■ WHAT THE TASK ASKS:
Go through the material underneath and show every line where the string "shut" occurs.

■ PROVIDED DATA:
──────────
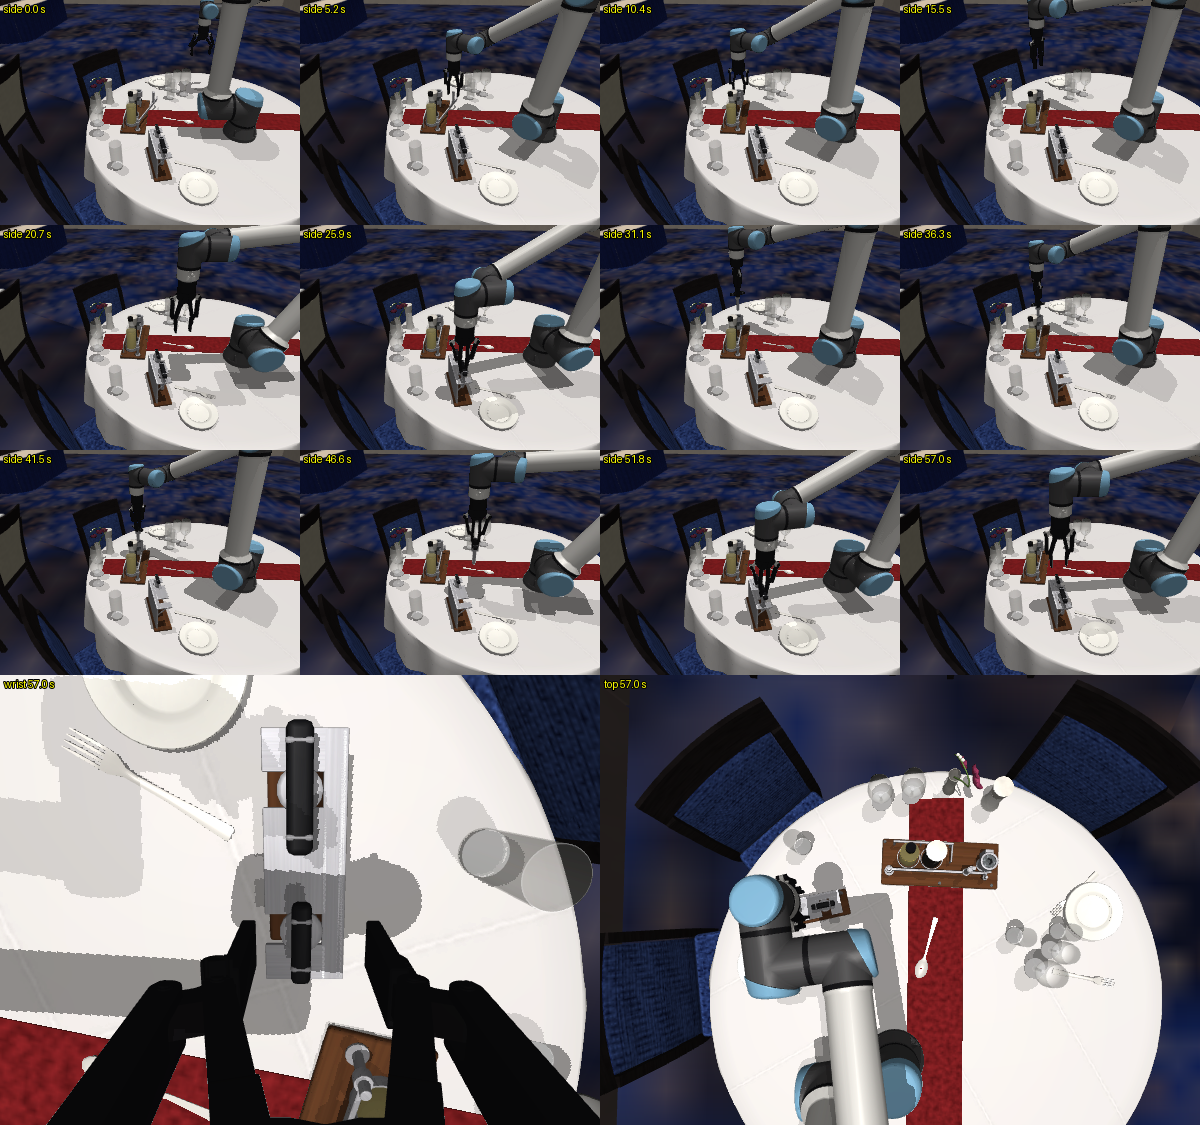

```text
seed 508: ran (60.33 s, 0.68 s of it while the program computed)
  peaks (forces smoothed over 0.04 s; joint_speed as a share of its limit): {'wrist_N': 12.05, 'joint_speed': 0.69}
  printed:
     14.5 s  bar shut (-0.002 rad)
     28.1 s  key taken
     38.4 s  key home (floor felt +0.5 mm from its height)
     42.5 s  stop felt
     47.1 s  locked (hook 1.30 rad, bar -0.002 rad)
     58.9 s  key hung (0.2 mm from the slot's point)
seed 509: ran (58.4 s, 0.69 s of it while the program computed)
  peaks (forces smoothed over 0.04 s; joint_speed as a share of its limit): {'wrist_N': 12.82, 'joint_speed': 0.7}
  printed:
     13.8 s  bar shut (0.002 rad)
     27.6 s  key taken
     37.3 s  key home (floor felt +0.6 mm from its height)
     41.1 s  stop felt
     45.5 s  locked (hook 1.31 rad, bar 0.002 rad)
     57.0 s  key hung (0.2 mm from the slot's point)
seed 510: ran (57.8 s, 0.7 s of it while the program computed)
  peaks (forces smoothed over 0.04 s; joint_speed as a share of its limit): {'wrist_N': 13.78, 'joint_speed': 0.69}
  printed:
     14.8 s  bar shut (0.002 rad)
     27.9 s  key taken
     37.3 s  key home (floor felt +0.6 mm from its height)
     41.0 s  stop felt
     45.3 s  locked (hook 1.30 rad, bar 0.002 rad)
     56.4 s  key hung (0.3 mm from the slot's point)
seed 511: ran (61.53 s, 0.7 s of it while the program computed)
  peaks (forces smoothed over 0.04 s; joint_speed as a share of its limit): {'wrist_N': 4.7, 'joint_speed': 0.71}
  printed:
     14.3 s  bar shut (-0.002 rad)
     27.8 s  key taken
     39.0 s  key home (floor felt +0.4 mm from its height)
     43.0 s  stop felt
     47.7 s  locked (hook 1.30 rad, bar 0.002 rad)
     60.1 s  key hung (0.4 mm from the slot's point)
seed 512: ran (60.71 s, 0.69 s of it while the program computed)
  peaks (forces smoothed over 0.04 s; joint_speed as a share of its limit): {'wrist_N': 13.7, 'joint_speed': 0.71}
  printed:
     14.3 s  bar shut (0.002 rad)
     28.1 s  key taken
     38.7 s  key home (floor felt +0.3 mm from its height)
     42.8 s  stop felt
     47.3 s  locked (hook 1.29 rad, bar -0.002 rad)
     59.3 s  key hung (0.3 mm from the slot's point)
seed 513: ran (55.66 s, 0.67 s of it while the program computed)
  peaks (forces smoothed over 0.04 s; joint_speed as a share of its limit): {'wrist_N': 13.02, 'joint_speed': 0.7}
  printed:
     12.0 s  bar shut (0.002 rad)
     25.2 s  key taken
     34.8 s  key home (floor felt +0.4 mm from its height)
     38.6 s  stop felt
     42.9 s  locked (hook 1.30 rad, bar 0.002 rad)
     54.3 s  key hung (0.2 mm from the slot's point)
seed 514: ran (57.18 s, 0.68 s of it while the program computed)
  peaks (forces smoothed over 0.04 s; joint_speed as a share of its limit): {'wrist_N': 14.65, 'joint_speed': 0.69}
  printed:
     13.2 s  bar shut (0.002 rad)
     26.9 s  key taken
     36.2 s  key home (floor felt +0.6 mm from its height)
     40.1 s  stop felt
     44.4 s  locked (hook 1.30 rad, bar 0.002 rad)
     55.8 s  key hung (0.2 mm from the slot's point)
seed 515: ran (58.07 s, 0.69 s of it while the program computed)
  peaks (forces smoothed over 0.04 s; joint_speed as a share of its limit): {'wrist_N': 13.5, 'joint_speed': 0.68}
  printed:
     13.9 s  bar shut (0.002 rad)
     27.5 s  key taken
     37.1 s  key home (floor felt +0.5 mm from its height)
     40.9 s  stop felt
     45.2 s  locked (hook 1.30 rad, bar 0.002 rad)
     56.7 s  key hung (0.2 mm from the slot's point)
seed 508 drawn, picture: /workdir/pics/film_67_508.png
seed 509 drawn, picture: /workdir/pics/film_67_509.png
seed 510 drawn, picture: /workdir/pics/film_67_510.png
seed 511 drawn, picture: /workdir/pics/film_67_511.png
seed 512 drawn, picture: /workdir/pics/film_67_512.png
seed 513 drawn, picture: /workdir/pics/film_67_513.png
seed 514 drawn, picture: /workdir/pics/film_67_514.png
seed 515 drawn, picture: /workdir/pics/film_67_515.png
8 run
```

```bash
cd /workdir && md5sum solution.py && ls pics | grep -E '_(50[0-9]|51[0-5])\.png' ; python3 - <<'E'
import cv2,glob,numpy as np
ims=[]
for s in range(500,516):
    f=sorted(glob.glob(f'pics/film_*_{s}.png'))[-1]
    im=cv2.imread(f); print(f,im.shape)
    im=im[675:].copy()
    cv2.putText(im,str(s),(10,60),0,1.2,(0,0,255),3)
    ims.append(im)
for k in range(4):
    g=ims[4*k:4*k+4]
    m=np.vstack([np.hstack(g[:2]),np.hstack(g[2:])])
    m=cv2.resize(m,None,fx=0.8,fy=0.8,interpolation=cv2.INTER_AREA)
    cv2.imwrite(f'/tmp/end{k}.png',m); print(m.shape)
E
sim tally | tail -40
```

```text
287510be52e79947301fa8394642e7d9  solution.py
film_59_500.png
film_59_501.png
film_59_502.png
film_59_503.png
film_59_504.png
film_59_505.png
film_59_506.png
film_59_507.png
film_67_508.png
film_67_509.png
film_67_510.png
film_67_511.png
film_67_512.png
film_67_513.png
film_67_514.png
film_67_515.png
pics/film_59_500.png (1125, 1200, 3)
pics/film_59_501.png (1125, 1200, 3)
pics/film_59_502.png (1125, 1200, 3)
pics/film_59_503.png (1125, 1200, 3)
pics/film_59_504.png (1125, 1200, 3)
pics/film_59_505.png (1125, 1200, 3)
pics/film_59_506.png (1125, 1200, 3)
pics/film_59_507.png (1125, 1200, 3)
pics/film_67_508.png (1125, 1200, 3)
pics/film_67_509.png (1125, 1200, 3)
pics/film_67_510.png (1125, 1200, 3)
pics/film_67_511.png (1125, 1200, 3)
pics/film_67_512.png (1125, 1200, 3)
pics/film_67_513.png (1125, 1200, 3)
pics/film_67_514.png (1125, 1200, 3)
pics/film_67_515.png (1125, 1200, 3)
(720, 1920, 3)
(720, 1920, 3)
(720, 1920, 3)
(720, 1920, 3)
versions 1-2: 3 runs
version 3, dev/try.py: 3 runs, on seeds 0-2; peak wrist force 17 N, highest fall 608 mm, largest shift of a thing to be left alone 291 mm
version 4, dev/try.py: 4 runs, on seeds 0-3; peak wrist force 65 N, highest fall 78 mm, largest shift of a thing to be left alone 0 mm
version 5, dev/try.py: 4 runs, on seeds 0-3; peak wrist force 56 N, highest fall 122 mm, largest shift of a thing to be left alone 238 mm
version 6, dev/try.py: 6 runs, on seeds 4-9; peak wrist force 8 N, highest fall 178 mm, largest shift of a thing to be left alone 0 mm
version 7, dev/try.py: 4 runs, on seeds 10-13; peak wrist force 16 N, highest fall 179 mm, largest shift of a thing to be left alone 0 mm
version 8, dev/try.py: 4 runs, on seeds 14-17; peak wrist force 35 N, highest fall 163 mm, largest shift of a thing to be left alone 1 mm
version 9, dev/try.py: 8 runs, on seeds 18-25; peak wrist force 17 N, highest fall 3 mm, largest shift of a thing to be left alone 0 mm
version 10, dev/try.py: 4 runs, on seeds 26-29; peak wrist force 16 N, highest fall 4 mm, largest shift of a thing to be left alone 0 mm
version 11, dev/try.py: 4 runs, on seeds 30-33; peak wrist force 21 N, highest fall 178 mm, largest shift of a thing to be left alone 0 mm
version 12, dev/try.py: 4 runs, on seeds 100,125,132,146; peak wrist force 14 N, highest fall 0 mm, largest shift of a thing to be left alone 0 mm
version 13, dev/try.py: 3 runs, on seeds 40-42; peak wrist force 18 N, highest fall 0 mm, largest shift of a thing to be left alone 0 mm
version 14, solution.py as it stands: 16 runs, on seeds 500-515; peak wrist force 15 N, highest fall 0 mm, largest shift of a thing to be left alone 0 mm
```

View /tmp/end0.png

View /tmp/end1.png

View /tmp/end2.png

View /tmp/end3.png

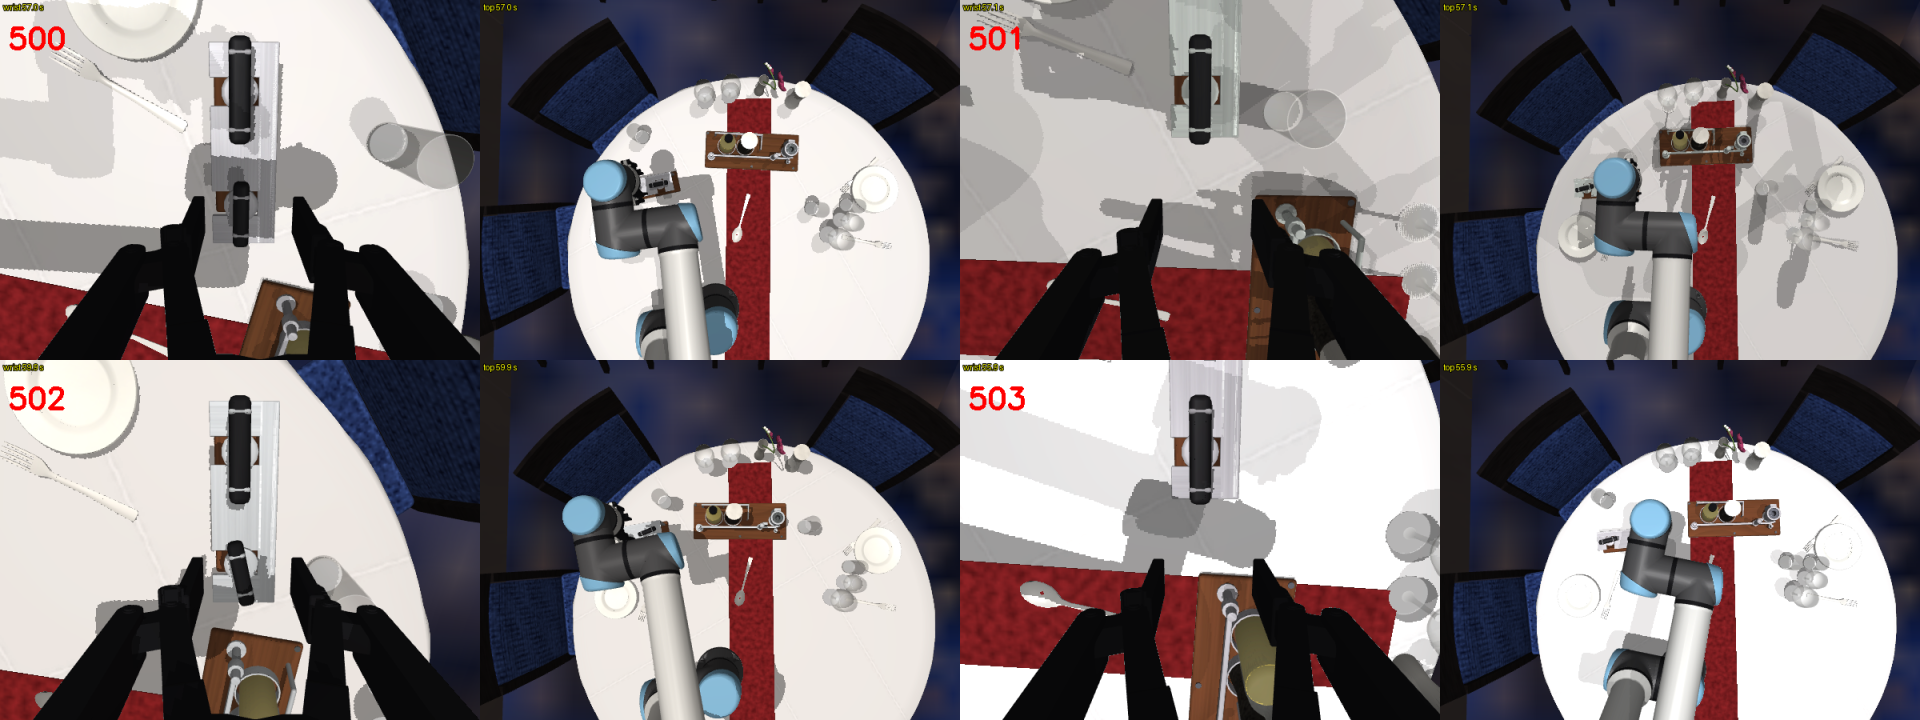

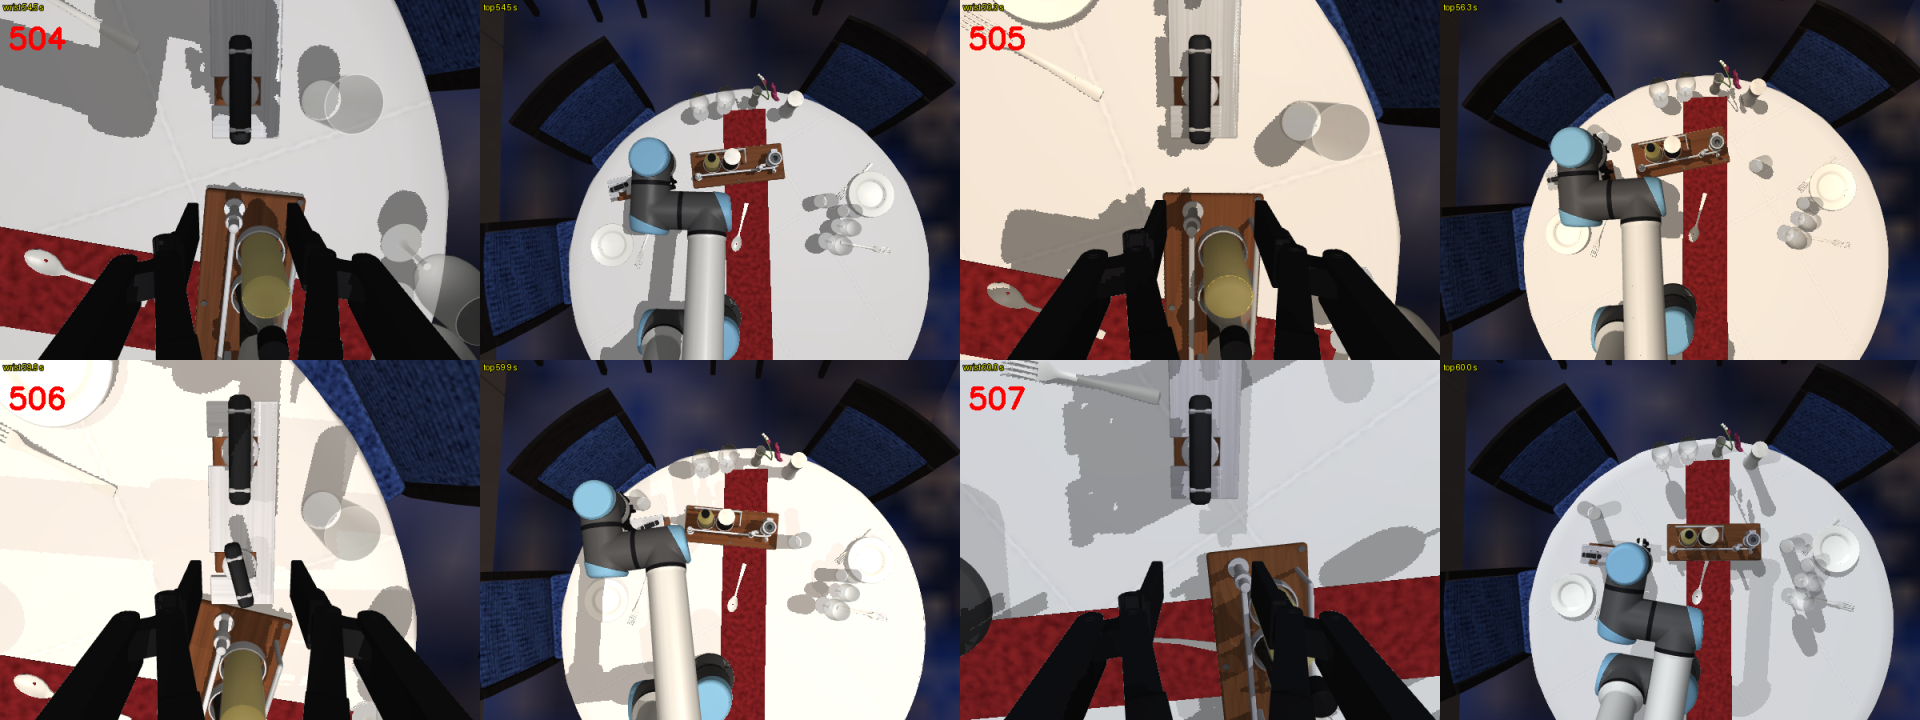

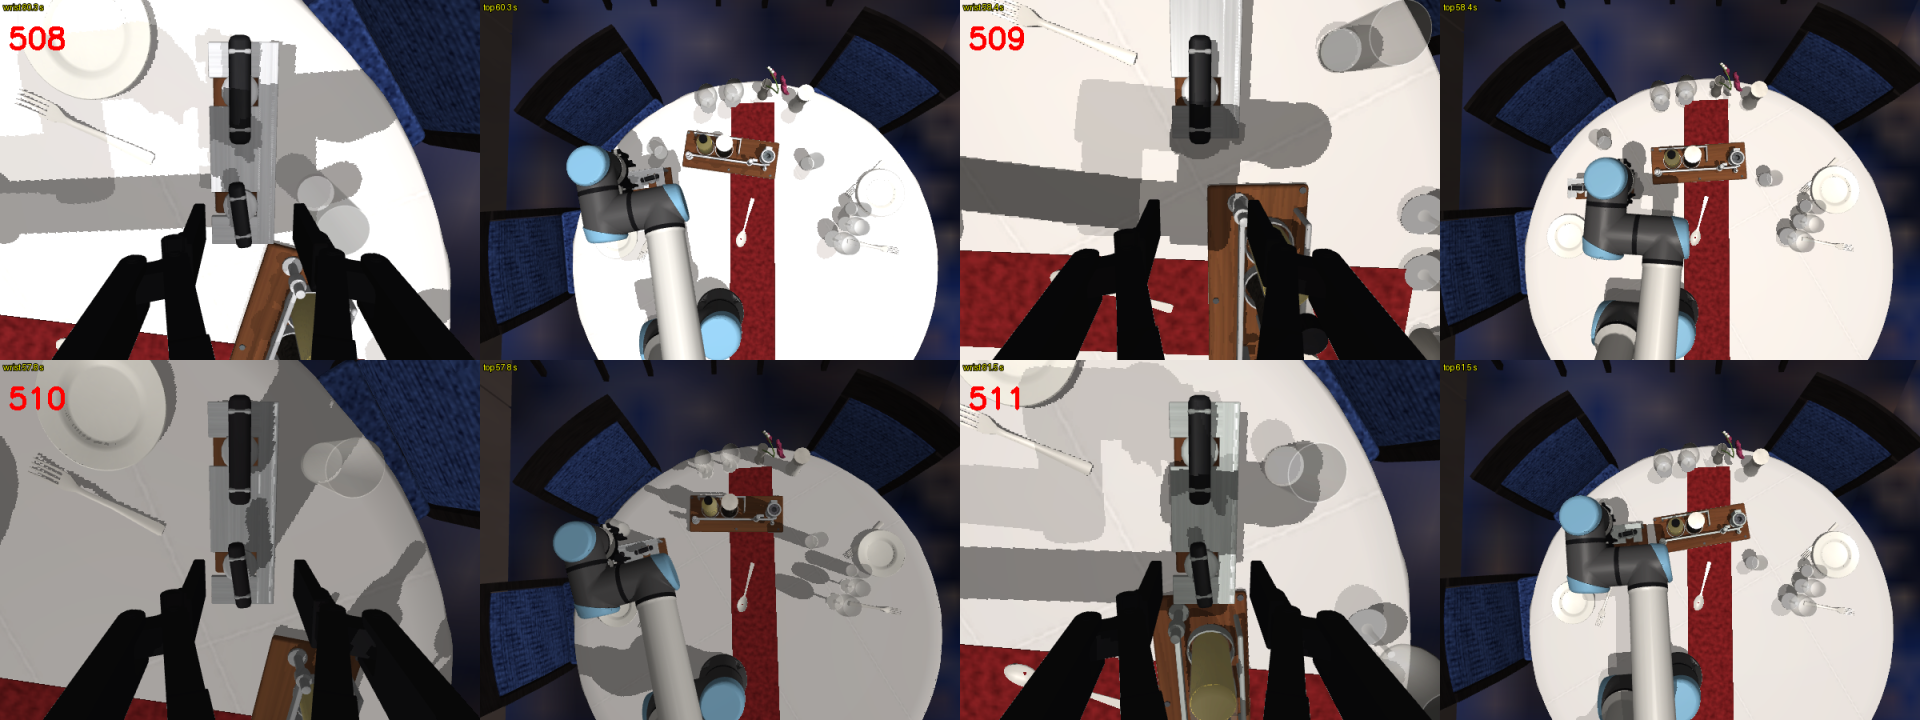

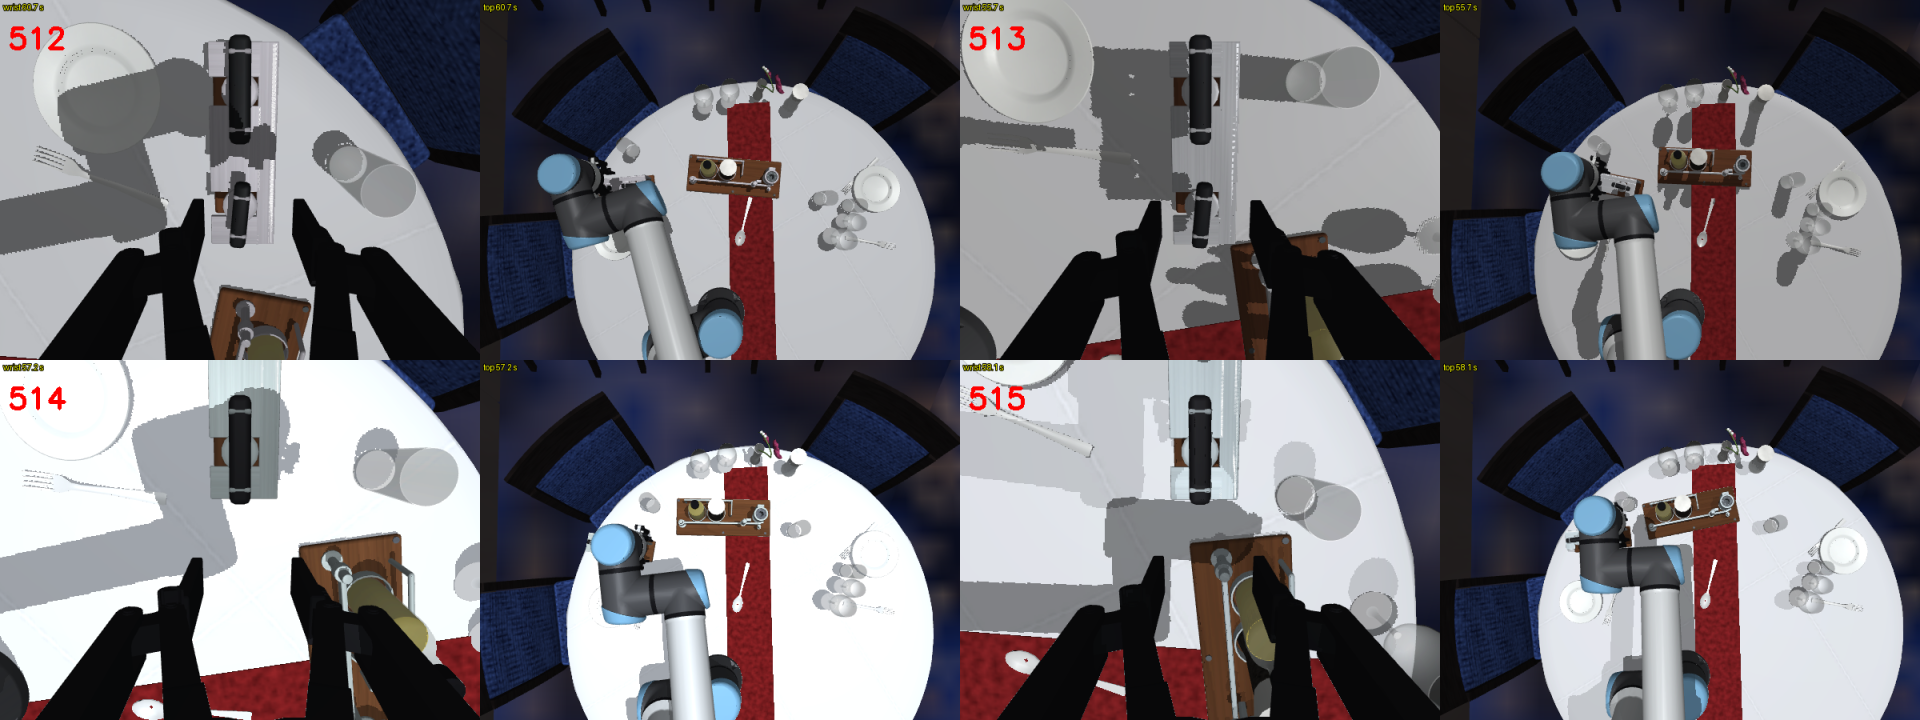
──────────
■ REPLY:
     14.5 s  bar shut (-0.002 rad)
     13.8 s  bar shut (0.002 rad)
     14.8 s  bar shut (0.002 rad)
     14.3 s  bar shut (-0.002 rad)
     14.3 s  bar shut (0.002 rad)
     12.0 s  bar shut (0.002 rad)
     13.2 s  bar shut (0.002 rad)
     13.9 s  bar shut (0.002 rad)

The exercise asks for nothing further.